Quelles sont les principales qualités de ces jeunes musiciens ?

Ils expriment leurs idées et pensées avec confiance. Ils partagent leur avis sur la musique sans crainte, tout en respectant les différents points de vue. Ils savent communiquer et s’accorder entre eux – la plus grande qualité pour un ensemble.

 

Pourquoi le public devrait-il assister à leur concert ?

Les Variations sur un thème de Händel de Brahms ne sont pas souvent jouées en concert et le quatuor de saxophones n’est pas non plus une formation très courante. Les différents genres au programme, du romantisme de Brahms au jazz de George Gershwin, sont la garantie d’une expérience intéressante, pour tous les publics.

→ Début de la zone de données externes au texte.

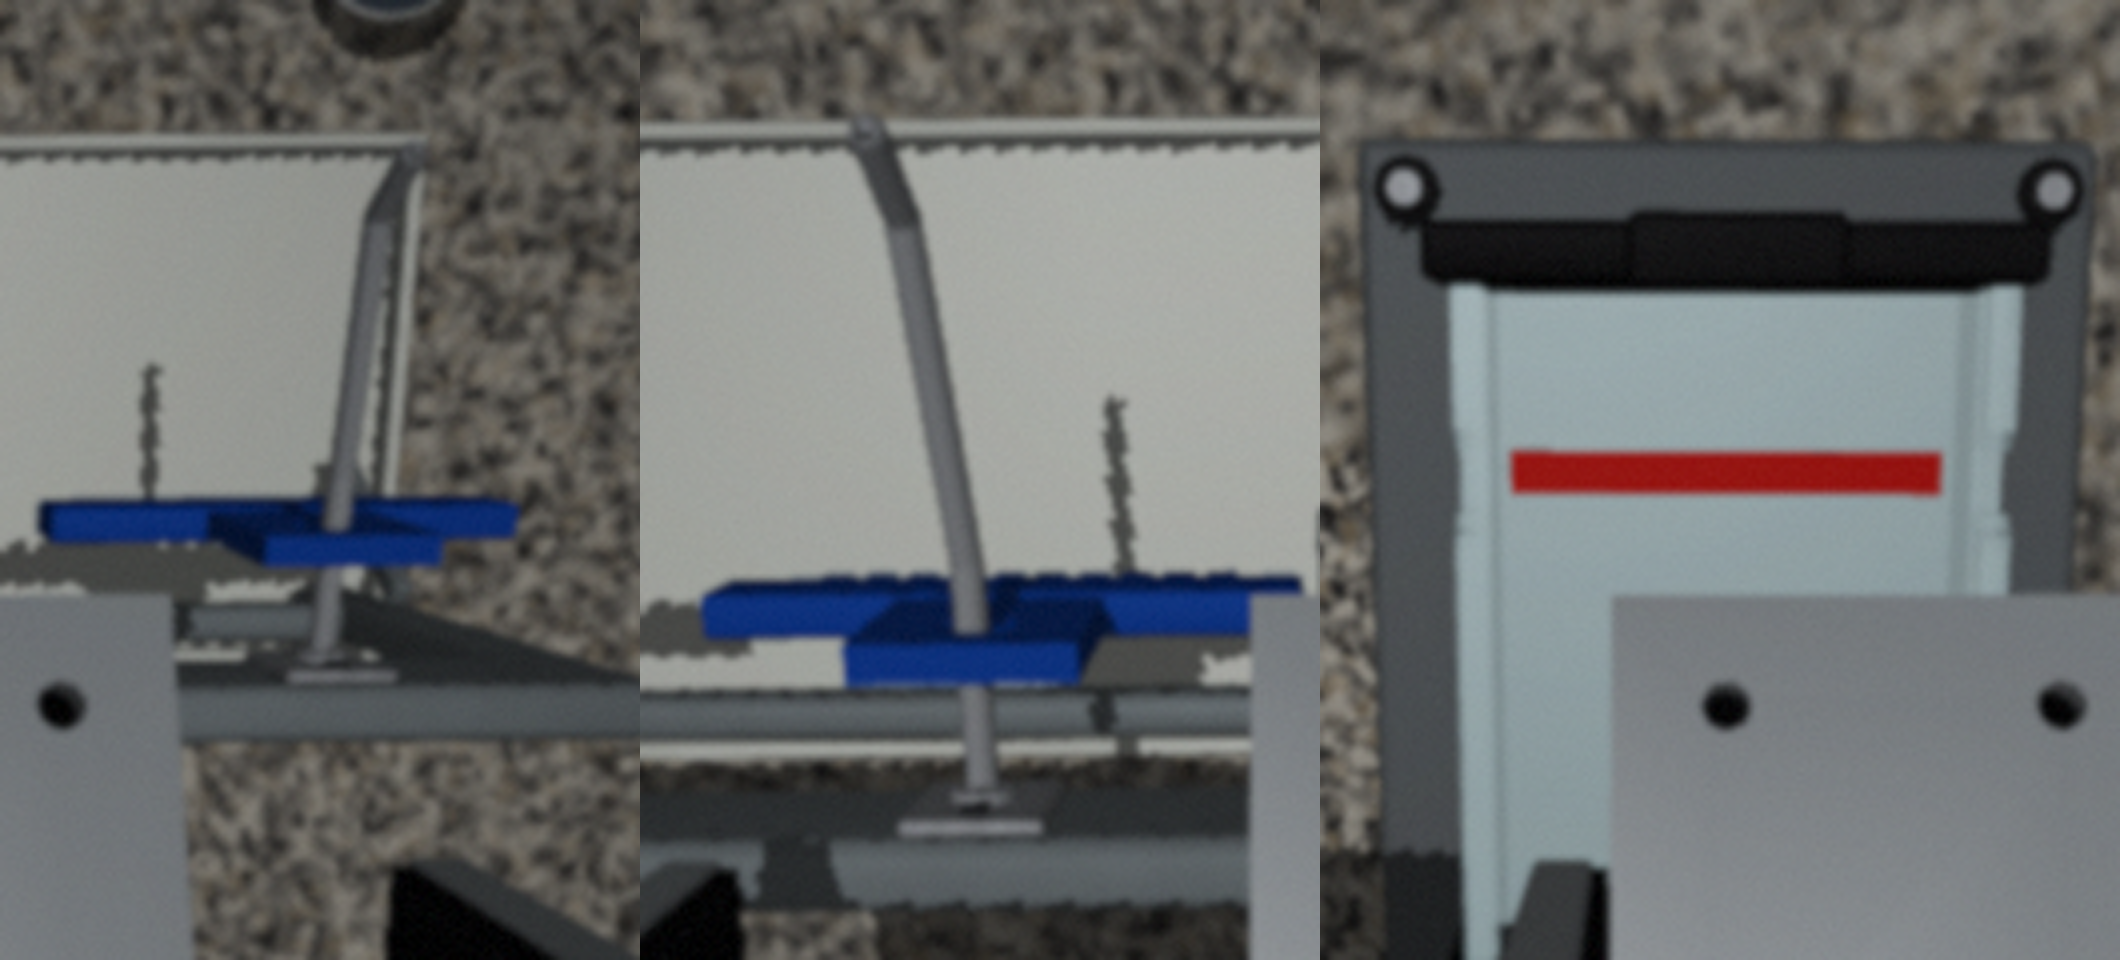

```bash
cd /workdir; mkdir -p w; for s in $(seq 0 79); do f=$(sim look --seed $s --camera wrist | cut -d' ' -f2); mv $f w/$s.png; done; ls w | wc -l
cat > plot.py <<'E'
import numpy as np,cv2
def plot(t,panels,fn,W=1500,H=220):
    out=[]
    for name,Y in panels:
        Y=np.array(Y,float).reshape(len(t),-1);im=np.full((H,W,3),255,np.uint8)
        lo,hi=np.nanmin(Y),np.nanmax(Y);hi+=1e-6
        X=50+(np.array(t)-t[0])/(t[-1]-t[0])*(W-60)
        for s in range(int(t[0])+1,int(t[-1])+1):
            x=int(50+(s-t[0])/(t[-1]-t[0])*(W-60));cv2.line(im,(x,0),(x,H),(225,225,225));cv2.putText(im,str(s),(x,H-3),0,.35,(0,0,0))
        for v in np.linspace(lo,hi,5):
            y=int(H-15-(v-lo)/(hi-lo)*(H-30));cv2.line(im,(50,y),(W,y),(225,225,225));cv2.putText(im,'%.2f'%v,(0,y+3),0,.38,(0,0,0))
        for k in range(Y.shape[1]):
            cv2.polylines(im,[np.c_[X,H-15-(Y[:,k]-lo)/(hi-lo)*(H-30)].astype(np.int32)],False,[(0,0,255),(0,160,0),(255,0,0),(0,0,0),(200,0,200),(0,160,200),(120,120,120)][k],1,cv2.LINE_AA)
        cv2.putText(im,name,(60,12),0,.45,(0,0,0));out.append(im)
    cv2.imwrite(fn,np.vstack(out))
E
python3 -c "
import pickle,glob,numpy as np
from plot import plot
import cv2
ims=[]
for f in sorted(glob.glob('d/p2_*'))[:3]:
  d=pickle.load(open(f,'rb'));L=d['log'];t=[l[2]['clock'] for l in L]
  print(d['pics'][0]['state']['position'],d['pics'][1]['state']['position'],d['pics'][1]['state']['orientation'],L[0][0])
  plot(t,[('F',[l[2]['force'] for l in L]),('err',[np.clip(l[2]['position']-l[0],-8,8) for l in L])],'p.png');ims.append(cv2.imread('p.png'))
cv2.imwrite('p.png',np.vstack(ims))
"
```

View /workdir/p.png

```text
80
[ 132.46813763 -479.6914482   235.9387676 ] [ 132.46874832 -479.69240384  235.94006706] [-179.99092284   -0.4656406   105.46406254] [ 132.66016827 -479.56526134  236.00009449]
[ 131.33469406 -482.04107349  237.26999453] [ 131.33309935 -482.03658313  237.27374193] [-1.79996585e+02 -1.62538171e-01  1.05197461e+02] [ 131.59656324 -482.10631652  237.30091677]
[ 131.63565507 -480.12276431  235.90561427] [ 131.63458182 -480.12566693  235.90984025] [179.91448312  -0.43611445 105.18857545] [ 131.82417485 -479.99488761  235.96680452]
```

De plus, même si de nombreux musiciens coréens étudient aux conservatoires royaux de Bruxelles, ils ont rarement la possibilité de se produire dans de si grandes salles, en particulier en Belgique. Beaucoup de musiciens, comme moi, réalisent à quel point il est précieux de pouvoir jouer devant un public. La présence du public sera un vrai cadeau pour ces jeunes musiciens et, en retour, nous donnerons le meilleur de nous-mêmes.